Dos cerca de 1.800 municípios nordestinos, quase 1.500 estão no semiárido, explica Carvalho. Após um período de secas intensas entre 2012 e 2016, o período desde então tem sido de chuvas regulares, com impacto relevante na agricultura, seja a familiar ou a de grande porte, que tem se expandido na Matopiba, região que compreende os Estados do Maranhão, Tocantins, Piauí e Bahia e tem se destacado como fronteira agrícola.
“As políticas públicas têm capilaridade e ampliam o consumo. Esse impacto no consumo dinamiza as indústrias. Mas a participação da indústria é pequena nos Estados do Nordeste, então quando há aumento de renda há um certo ‘vazamento de crédito’”, pondera Carvalho.
Ao analisar a situação da pobreza nos nove Estados Nordestinos, Flávio Ataliba Barreto lembra que o perfil da economia de cada um deles é diferente, com motores distintos para a expansão do Produto Interno Bruto (PIB), o que pode ajudar a explicar o ritmo de redução da pobreza.

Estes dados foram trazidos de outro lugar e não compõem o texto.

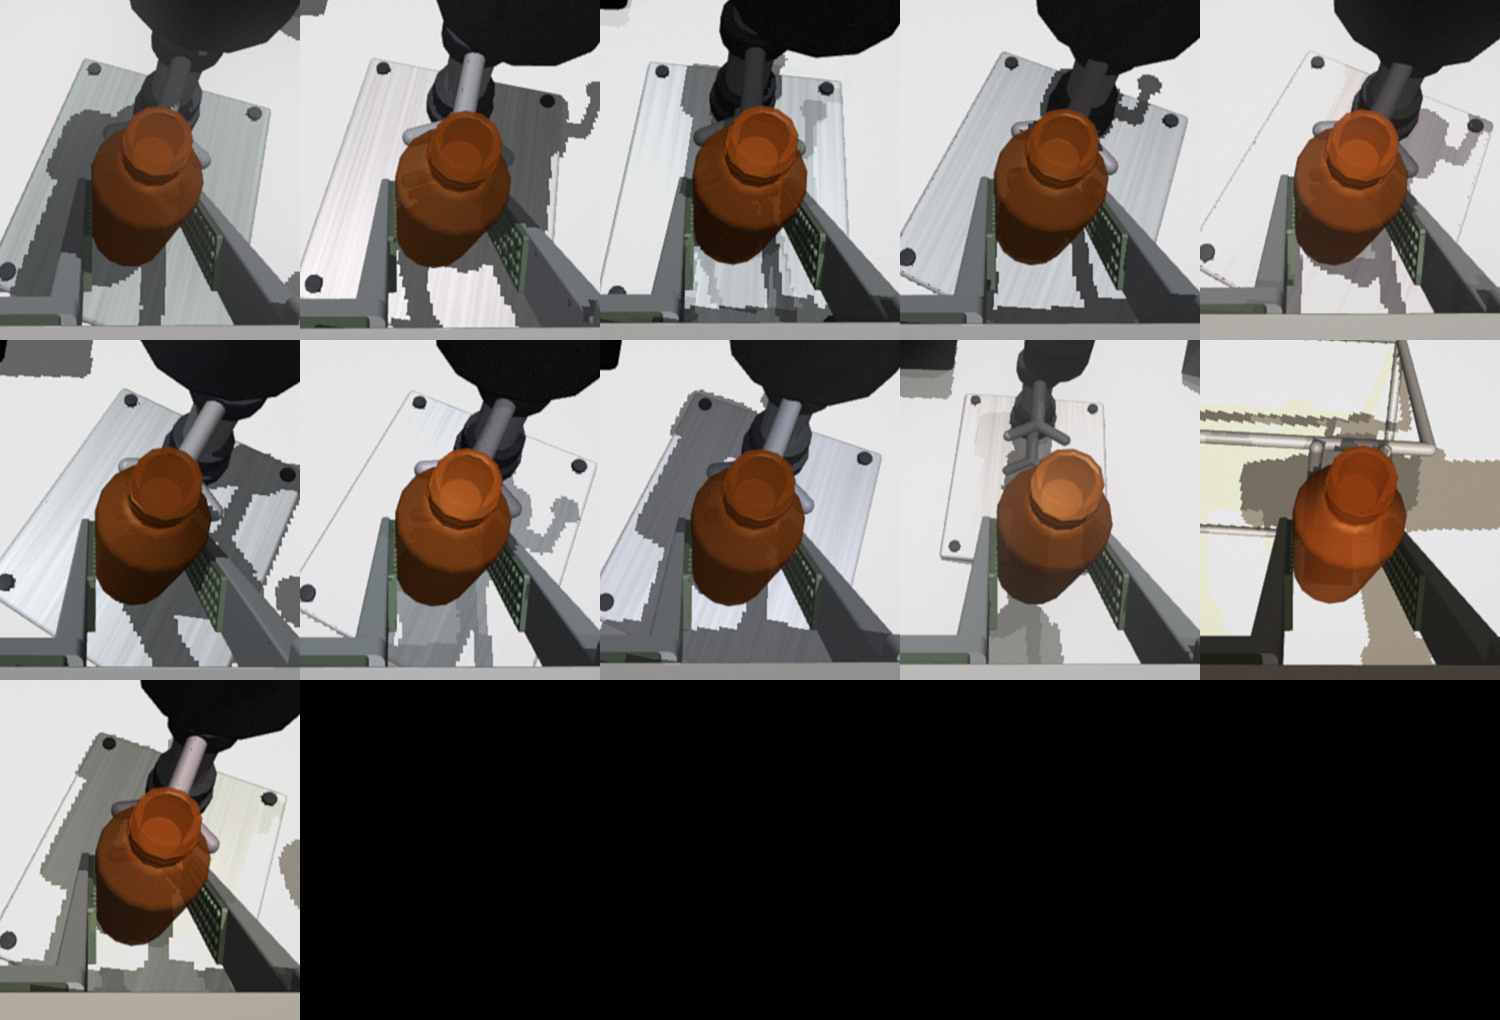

A despeito dessas disparidades, acredita que há espaço para uma troca maior de experiências e também de avaliação de políticas públicas.
“Em um momento de restrição de recursos, é importante avaliar as políticas públicas, entender a razão de alguns Estados terem mais sucesso que outros. E por que não se consegue transbordar essas políticas e tecnologias?”, destaca.
Essa avaliação de políticas, afirma a professora da Uesc, permite também uma adequação das iniciativas para as diferentes realidades. “De fato, são Estados diferentes. Não há fórmula mágica [para redução da pobreza]”, nota dos Santos.
O professor da Ufal cita o conceito de “mosaico do Nordeste”, do escritor Manuel Correia de Andrade, autor de “A terra e o homem do Nordeste”, para citar as disparidades entre os Estados e as diferentes regiões do Nordeste, com o litoral mais rico e a pobreza maior à medida que se avança para o interior. Na sua análise, existe hoje uma espécie de “colchão social”, com os avanços dos últimos 25 a 30 anos, mas o ritmo das melhorias é menor do que seria de se esperar diante das instituições voltadas para o desenvolvimento e a redução da pobreza no Nordeste.
“Temos um conjunto grande de órgãos voltados apenas para o Nordeste. Não é por falta de instrumentos que o Nordeste sofre tanto, é porque os instrumentos foram capturados por interesses políticos e não desenvolvimentistas”, diz Carvalho.